Date of Report (Date of earliest event reported): November 21, 2024

WORKSPORT LTD.
(Exact name of registrant as specified in its charter)

Nevada 001-40681 35-2696895
(State or other jurisdiction (Commission (IRS Employer
of incorporation) File Number) Identification No.)

2500 N America Dr
West Seneca, New York, United States 14224
(Address of principal executive offices) (ZIP Code)

Registrant’s telephone number, including area code: (888) 554-8789

Not Applicable
(Former name or former address, if changed since last report)

Check the appropriate box below if the Form 8-K filing is intended to simultaneously satisfy the filing obligation of the registrant under any of the following provisions:

Written communications pursuant to Rule 425 under the Securities Act (17 CFR 230.425)

Soliciting material pursuant to Rule 14a-12 under the Exchange Act (17 CFR 240.14a-12)

Pre-commencement communications pursuant to Rule 14d-2(b) under the Exchange Act (17 CFR 240.14d-2(b))

Pre-commencement communications pursuant to Rule 13e-4(c) under the Exchange Act (17 CFR 240.13e-4(c))

Securities registered pursuant to Section 12(b) of the Act:

Title of each class   Trading Symbols   Name of each exchange on which registered
Common   WKSP   The Nasdaq Stock Market LLC

Indicate by check mark whether the registrant is an emerging growth company as defined in Rule 405 of the Securities Act of 1933 (§ 230.405 of this chapter) or Rule 12b-2 of the Securities Exchange Act of 1934 (§ 240.12b -2 of this chapter).

Emerging growth company

If an emerging growth company, indicate by check mark if the registrant has elected not to use the extended transition period for complying with any new or revised financial accounting standards provided pursuant to Section 13(a) of the Exchange Act. ☐


Item 1.01 Entry into a Material Definitive Agreement. 

On November 19, 2024, Worksport Ltd. (the "Company") entered into a Stock Purchase Agreement (the "Purchase Agreement") with Steven Rossi, the Company's Chief Executive Officer and President (the "Purchaser"), pursuant to which the Company agreed to issue and sell in a private placement offering (the "Private Placement") an aggregate of 33,333 shares (the "Shares") of common stock, par value $0.0001, at a purchase price per share of $0.75, for gross proceeds of approximately $25,000, of which proceeds will be used for working capital and other general corporate purposes. 

The Shares have not been registered under the Securities Act of 1933, as amended (the "Securities Act") and were not offered pursuant to the Registration Statement and were offered pursuant to Section 4(a)(2) of the Securities Act and/or Rule 506 of Regulation D promulgated thereunder.  

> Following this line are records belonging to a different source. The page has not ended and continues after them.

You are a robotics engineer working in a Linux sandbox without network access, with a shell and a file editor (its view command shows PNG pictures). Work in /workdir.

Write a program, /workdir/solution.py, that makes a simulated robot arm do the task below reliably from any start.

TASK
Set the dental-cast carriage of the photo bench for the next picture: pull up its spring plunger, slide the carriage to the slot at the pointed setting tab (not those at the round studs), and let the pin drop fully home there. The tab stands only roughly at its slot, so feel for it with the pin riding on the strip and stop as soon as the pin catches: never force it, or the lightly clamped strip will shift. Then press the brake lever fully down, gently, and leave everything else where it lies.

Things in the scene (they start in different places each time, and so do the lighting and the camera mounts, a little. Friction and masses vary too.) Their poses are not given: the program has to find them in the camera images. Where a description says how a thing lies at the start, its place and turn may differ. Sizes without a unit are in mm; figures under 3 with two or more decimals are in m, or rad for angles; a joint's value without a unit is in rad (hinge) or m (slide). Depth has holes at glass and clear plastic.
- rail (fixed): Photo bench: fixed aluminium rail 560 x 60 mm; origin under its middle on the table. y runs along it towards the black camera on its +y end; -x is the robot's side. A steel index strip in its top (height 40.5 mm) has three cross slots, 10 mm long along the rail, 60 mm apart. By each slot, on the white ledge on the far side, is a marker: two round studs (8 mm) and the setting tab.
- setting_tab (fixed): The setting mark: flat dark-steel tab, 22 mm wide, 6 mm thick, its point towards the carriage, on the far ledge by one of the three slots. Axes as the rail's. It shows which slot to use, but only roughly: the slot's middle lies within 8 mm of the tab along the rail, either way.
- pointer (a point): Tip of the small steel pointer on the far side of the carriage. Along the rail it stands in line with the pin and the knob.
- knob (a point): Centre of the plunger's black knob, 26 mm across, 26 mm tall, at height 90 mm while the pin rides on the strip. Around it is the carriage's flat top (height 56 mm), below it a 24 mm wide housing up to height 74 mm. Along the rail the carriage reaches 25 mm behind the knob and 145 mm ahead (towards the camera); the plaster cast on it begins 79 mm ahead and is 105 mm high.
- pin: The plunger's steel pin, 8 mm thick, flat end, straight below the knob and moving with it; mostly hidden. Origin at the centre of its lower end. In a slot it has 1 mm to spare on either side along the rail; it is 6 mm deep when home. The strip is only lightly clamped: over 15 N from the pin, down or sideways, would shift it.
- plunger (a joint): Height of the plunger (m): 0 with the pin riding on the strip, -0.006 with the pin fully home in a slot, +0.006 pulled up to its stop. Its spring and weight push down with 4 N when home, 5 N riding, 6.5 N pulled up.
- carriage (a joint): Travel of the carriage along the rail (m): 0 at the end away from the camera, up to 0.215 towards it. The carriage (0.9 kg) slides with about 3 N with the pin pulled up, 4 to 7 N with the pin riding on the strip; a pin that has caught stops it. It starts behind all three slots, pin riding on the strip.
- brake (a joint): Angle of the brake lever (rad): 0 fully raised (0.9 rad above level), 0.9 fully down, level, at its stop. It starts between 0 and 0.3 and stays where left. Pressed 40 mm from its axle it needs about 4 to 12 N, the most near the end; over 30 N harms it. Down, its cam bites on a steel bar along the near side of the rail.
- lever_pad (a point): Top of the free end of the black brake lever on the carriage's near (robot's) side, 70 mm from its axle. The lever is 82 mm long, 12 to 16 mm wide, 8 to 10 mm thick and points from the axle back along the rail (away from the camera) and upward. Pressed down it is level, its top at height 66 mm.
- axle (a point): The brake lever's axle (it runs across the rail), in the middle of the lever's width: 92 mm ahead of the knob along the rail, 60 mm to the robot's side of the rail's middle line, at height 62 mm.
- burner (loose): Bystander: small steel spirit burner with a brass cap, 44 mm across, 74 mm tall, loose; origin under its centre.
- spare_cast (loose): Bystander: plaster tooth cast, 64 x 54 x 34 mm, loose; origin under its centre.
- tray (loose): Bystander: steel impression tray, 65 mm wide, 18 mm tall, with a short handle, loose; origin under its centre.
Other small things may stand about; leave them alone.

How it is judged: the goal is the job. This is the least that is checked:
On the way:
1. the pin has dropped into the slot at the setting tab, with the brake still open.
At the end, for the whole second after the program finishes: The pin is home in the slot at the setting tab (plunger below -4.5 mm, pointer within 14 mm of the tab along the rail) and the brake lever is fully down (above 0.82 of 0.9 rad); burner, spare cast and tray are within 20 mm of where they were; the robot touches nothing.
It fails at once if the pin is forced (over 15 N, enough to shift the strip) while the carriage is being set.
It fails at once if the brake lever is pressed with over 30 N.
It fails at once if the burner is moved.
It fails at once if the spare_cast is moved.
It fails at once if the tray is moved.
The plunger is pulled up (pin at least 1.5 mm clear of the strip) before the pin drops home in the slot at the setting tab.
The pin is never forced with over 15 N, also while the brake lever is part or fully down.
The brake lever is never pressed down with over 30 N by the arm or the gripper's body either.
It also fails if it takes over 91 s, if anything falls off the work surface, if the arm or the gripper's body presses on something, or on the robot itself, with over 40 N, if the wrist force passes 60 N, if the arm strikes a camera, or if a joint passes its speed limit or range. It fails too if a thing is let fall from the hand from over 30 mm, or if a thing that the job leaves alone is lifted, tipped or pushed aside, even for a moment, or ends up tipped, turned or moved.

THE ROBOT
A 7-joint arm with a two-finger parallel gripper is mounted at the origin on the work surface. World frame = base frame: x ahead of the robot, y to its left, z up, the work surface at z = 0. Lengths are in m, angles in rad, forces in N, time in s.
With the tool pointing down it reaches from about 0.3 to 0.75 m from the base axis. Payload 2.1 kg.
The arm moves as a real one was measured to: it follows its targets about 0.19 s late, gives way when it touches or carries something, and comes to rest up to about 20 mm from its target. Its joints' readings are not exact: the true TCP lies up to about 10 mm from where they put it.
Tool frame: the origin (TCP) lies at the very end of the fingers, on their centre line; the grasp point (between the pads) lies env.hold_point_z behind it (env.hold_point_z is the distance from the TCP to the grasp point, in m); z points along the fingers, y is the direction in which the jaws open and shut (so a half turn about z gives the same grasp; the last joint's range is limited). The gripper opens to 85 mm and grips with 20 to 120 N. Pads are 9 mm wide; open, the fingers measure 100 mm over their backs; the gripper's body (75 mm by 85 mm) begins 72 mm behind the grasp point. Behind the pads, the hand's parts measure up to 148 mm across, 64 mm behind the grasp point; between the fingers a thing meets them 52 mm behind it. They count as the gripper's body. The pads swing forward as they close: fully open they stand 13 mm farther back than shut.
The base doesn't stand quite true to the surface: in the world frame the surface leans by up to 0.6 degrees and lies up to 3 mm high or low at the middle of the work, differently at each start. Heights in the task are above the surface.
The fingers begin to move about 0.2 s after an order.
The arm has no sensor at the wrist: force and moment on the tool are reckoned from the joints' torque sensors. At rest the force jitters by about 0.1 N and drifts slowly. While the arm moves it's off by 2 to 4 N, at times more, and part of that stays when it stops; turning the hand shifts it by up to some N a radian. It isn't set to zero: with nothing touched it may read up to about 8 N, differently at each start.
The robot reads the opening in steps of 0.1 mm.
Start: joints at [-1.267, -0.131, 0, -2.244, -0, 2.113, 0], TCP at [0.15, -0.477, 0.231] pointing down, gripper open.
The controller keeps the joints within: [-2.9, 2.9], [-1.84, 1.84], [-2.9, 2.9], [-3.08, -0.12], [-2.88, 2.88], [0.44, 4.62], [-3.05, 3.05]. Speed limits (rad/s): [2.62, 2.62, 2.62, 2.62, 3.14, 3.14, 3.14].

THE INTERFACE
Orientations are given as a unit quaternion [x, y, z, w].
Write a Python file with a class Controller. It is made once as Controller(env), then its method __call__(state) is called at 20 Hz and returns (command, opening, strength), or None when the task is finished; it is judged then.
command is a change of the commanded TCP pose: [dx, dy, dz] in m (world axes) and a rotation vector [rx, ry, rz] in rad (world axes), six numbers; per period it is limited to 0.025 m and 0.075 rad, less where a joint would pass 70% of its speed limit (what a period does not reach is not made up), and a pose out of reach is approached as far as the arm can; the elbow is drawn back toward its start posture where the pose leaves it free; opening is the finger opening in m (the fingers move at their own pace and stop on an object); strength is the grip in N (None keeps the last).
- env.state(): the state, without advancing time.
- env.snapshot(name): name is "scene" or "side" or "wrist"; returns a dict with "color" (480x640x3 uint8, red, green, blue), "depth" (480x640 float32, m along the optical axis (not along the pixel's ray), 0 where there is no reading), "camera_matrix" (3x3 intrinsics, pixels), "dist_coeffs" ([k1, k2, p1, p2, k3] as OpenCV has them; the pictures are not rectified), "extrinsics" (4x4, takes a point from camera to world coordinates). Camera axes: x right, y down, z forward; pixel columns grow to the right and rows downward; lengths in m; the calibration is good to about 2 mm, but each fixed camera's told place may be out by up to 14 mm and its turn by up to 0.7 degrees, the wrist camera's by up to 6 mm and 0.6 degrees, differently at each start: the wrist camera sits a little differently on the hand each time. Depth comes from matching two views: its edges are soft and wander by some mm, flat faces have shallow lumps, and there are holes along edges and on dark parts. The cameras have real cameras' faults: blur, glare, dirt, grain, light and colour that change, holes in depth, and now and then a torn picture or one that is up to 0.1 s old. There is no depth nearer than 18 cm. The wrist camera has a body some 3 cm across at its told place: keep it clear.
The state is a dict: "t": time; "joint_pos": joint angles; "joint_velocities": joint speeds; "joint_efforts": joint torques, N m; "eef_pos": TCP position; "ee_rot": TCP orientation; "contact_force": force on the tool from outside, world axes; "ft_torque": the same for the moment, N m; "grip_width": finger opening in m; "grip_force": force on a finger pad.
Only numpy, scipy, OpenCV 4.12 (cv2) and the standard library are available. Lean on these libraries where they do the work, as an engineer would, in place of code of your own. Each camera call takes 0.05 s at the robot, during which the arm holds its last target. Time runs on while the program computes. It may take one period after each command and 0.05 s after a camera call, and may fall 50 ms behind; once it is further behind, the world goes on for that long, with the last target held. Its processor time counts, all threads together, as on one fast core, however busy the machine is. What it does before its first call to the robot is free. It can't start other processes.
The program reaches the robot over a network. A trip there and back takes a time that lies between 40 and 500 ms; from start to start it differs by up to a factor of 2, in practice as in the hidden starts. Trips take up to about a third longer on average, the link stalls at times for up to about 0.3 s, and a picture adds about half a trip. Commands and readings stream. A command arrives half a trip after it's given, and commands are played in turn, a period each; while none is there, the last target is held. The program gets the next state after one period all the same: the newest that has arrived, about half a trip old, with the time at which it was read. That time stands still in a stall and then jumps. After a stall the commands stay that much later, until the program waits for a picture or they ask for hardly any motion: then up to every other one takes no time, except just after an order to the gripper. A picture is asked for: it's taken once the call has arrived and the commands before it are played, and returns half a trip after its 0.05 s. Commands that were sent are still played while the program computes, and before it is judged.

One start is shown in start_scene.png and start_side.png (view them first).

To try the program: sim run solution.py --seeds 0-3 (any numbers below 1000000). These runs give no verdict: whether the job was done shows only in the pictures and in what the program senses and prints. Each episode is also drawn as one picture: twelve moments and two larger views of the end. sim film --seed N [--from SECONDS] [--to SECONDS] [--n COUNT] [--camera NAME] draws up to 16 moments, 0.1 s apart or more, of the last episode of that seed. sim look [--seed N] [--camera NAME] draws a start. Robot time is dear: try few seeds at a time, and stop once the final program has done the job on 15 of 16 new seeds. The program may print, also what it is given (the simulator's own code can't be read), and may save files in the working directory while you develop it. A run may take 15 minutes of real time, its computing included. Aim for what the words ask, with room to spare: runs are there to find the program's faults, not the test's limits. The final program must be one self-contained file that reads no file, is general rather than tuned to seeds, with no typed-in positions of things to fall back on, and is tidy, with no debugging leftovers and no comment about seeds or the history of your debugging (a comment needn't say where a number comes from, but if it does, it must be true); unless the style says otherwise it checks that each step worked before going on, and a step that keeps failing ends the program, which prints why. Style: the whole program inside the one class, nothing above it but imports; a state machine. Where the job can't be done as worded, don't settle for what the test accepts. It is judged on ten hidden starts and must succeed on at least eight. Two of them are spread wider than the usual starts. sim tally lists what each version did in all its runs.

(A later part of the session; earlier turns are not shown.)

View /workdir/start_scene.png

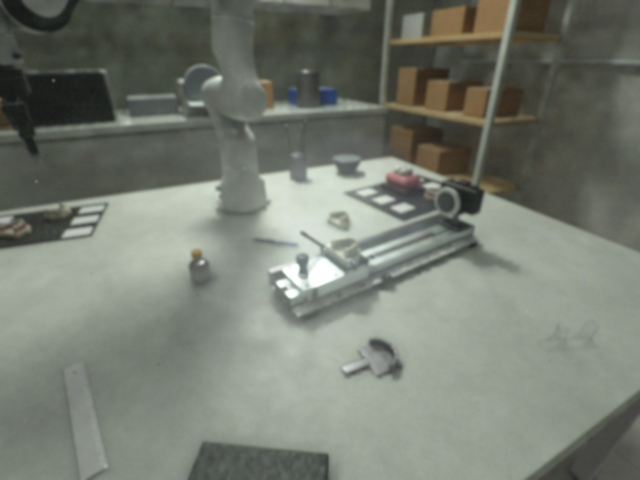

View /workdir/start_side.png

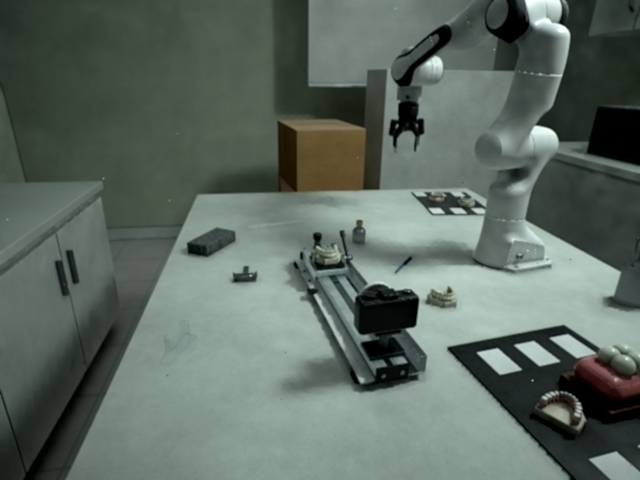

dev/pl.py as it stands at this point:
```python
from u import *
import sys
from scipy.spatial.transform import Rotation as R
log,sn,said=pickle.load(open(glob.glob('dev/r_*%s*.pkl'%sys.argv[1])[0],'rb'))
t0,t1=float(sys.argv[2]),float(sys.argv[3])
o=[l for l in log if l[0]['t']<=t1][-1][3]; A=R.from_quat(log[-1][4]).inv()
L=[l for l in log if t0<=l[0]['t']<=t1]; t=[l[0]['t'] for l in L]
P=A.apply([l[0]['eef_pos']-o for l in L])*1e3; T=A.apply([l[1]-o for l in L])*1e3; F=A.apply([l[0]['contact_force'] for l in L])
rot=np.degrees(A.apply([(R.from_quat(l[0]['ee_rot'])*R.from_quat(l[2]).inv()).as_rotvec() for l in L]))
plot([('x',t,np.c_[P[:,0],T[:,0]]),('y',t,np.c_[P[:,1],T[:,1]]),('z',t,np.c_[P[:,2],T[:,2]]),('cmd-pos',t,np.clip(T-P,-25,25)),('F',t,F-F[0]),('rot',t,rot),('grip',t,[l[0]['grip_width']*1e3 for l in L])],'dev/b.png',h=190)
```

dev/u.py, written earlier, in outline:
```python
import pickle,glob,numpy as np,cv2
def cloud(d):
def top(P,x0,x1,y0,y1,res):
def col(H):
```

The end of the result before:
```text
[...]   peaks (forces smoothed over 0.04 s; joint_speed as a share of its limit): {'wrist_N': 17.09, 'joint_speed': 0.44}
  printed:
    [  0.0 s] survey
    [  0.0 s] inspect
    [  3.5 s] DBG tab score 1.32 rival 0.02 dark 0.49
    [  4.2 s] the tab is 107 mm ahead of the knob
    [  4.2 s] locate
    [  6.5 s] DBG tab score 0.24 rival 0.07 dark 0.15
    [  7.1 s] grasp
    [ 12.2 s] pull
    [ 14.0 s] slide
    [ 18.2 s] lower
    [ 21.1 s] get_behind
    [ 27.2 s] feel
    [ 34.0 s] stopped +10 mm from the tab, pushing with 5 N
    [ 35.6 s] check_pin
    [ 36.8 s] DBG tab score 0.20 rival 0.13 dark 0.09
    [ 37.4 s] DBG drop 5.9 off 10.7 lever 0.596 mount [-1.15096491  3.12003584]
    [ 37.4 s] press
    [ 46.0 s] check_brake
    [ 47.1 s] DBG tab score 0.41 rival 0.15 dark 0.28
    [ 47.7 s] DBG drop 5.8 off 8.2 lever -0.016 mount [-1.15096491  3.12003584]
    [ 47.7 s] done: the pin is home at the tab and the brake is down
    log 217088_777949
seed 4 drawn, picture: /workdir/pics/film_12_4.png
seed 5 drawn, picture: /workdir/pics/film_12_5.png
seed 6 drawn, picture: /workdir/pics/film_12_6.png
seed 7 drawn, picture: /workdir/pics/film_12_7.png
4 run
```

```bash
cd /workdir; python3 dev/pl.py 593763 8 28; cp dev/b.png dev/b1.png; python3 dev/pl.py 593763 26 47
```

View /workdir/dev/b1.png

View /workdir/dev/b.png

The Purchase Agreement has been filed as an exhibit to this Current Report on Form 8-K to provide investors and stockholders with information regarding their terms. It is not intended to provide any other information about the parties to the Purchase Agreement, or any of their respective affiliates. The representations, warranties and covenants in the Purchase Agreement were made only for the purposes of such agreements and as of specified dates. The representations and warranties may have been made for the purposes of allocating contractual risk between the parties to the Purchase Agreement instead of establishing these matters as facts and may be subject to standards of materiality applicable to the parties that differ from those applicable to investors. Investors are not third-party beneficiaries under the Purchase Agreement. Accordingly, the representations, warranties and covenants may not accurately represent the current state of the Company’s affairs at any time. 

The foregoing description of the Purchase Agreement is subject to and qualified in its entirety by reference to the full text of the Purchase Agreement, a copy of which (or form thereof) is attached hereto as Exhibit 10.1 and is incorporated herein by reference.

Item 8.01 Other Events.

On November 21, 2024, the Company issued a press release: "Worksport Ltd. Retains Digital BD to Investigate Short Selling Activity; CEO Reaffirms Confidence with Personal Share Purchase at 44% Premium to Market." A copy of the press release is attached hereto as Exhibit 99.1.

The information under Item 8.01 of this Current Report on Form 8-K and Exhibit 99.1 attached hereto shall not be deemed "filed" for purposes of Section 18 of the Securities Exchange Act of 1934, as amended, or otherwise subject to the liabilities of that section, or incorporated by reference into any of the Company's filings under the Securities Act of 1933, as amended, except as shall be expressly set forth by specific reference in any such filing.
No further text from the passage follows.